MAROS – Polres Maros menggelar konferensi pers terkait pengungkapan kasus pembunuhan yang dilakukan oleh seorang pria, Ruslan (35 tahun) terhadap kekasihnya, H (41 tahun). Terancam 15 tahun penjara.
Dalam konferensi pers ini, dipimpin langsung oleh Kapolres Maros, AKBP Douglas Mahendrajaya didampingi oleh Kasat Reskrim, Iptu Ridwan dan Kapolsek Bantimurung, AKP Siswandy.
Kegiatan ini juga berlangsung di Aula Mapolres Maros, Jalan Jendral Ahmad Yani, Kelurahan Turikale, Kecamatan Turikale, Kabupaten Maros, Sulawesi Selatan, Kamis (13/11/2025).

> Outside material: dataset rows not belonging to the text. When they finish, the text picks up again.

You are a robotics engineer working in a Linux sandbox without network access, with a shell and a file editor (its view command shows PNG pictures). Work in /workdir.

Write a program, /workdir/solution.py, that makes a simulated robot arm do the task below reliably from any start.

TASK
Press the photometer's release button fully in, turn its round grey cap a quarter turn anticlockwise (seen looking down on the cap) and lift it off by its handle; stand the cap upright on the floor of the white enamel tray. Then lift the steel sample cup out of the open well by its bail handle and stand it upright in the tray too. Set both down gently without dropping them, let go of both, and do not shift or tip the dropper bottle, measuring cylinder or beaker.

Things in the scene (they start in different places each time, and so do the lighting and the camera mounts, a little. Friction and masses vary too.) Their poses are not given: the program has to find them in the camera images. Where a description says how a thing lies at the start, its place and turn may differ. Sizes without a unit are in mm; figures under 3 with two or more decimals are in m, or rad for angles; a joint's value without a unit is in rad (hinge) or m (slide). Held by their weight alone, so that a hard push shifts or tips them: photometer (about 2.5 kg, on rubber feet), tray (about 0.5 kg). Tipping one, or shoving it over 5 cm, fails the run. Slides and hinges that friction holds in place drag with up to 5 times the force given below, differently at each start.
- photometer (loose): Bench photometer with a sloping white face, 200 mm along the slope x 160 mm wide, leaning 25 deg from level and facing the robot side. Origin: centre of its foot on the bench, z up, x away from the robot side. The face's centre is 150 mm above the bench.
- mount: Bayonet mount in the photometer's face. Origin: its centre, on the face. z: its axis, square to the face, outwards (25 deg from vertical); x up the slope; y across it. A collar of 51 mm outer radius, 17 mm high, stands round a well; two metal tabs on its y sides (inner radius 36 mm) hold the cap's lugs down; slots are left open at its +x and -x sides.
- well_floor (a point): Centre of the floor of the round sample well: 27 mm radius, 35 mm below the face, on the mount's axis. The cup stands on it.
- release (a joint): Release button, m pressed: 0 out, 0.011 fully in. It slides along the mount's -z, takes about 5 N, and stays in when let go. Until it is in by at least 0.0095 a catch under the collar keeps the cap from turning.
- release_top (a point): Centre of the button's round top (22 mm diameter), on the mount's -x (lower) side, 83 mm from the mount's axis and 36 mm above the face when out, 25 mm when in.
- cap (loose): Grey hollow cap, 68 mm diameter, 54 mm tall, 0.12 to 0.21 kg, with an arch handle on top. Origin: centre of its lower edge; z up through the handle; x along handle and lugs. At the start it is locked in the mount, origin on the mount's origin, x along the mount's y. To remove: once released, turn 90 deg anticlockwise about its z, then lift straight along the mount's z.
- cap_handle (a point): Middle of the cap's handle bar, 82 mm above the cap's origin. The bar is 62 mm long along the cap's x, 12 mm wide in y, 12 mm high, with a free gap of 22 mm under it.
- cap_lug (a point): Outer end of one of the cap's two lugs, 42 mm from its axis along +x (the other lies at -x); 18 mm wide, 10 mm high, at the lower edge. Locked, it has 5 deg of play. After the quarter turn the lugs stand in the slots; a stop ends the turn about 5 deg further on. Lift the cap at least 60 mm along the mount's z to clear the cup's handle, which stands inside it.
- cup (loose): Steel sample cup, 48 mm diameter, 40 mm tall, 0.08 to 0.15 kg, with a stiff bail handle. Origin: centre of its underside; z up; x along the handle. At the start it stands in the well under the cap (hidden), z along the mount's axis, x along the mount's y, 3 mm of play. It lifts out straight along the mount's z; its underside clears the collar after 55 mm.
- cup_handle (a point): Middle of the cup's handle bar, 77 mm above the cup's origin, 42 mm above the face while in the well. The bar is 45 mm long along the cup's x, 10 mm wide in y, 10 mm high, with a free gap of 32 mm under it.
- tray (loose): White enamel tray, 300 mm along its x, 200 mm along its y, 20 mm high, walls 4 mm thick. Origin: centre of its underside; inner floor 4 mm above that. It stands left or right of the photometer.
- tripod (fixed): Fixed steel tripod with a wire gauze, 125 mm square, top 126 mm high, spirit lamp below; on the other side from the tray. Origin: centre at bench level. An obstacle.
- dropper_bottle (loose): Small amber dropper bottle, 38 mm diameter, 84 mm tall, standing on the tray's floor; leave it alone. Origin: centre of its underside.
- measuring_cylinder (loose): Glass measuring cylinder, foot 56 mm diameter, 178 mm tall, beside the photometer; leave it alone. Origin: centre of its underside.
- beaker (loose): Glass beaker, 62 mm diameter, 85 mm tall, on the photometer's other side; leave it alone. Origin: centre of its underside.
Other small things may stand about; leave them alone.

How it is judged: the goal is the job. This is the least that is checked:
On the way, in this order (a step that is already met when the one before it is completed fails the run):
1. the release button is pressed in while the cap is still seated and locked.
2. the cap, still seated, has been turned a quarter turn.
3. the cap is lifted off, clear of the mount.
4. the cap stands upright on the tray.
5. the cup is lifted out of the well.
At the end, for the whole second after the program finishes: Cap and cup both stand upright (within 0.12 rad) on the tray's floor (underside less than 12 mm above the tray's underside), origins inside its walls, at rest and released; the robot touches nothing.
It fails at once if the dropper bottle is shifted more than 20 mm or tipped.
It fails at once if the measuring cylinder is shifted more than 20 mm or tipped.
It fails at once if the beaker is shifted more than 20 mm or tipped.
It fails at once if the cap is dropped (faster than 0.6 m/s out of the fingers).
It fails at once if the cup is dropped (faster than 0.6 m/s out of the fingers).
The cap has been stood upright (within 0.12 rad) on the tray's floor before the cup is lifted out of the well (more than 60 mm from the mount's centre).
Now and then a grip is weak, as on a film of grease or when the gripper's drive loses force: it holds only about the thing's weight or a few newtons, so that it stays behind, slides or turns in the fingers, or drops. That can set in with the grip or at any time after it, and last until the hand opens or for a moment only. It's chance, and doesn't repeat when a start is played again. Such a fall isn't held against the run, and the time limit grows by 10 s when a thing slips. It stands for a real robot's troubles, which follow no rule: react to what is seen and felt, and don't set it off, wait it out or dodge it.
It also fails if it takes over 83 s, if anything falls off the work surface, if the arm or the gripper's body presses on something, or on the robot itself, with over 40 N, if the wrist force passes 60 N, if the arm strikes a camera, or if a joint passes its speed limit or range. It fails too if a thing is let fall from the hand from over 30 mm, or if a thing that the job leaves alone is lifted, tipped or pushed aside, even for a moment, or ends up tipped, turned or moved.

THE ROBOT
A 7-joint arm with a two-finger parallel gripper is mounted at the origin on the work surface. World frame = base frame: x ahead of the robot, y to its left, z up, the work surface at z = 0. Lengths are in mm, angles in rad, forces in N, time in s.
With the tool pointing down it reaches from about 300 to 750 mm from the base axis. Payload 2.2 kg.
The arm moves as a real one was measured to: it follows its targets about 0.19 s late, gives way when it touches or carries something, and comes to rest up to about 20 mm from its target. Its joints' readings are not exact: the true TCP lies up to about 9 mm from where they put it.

Kapolres Maros, AKBP Douglas Mahendrajaya mengatakan, peristiwa ini terjadi di Kawasan Wisata Penangkaran Kupu-kupu, Kecamatan Bantimurung, Maros, pada Kamis (30/10/2025) lalu, sekitar pukul 06.00 wita.
Korban, H ditemukan oleh warga dalam keadaan bersimbah darah dan tidak bernyawa sehingga melaporkan kejadian itu ke Polsek Bantimmurung.
“Korban yang berkerja sebagai pegawai PPPK paruh waktu itu, ditemukan sudah dalam keadaan meninggal dunia dengan luka terbuka dibagian leher dan kepala,”kata AKBP Douglas Mahendrajaya.
Setelah Kepolisian menyelidiki kejadian yang mengakibatkan kematian terhadap korban, H, Polisi telah berhasil mengungkap bahwa pelakunya ternyata kekasih korban itu sendiri, Ruslan.
“Pelaku diamankan dirumahnya tanpa perlawanan. Pelaku juga dalam kondisi terluka dibagian kepala, leher dan lengan kiri,”ucap AKBP Douglas Mahendrajaya.
Luka yang dialami oleh pelaku diduga akibat perkelahian dirinya bersama korban, sebelum korban meninggal dunia.
“Berdasarkan hasil dari pemeriksaan, pelaku dan korban telah menjalin hubungan asmara kurang lebih selama setahun. Namun mulai terjadi keretakan karena sering terlibat saling cekcok,”jelas AKBP Douglas Mahendrajaya.
Diketahui, korban sempat meminta kepada pelaku untuk mengakhiri hubungannya, namun keiginannya itu tidak diterima oleh pelaku.
“Pada malam kejadian, keduanya melakukan pertemuan di TKP untuk membicarakan hubungan mereka. Namun pertemuan itu berubah menjadi pertengkaran hebat, karena beberapa persoalan, seperti korban meminta putus dan pelaku tidak menerima,”tutup AKBP Douglas Mahendrajaya.
Pelaku, Ruslan dijerat Pasal 338 Kitab Undang-Undang Hukum Pidana (KUHP) tentang tindak pidana pembunuhan dengan ancaman pidana 15 tahun penjara.
Selain itu, penyidik juga menambahkan Pasal 351 ayat (3) KUHP tentang penganiayaan yang mengakibatkan kematian dengan ancaman 7 tahun penjara.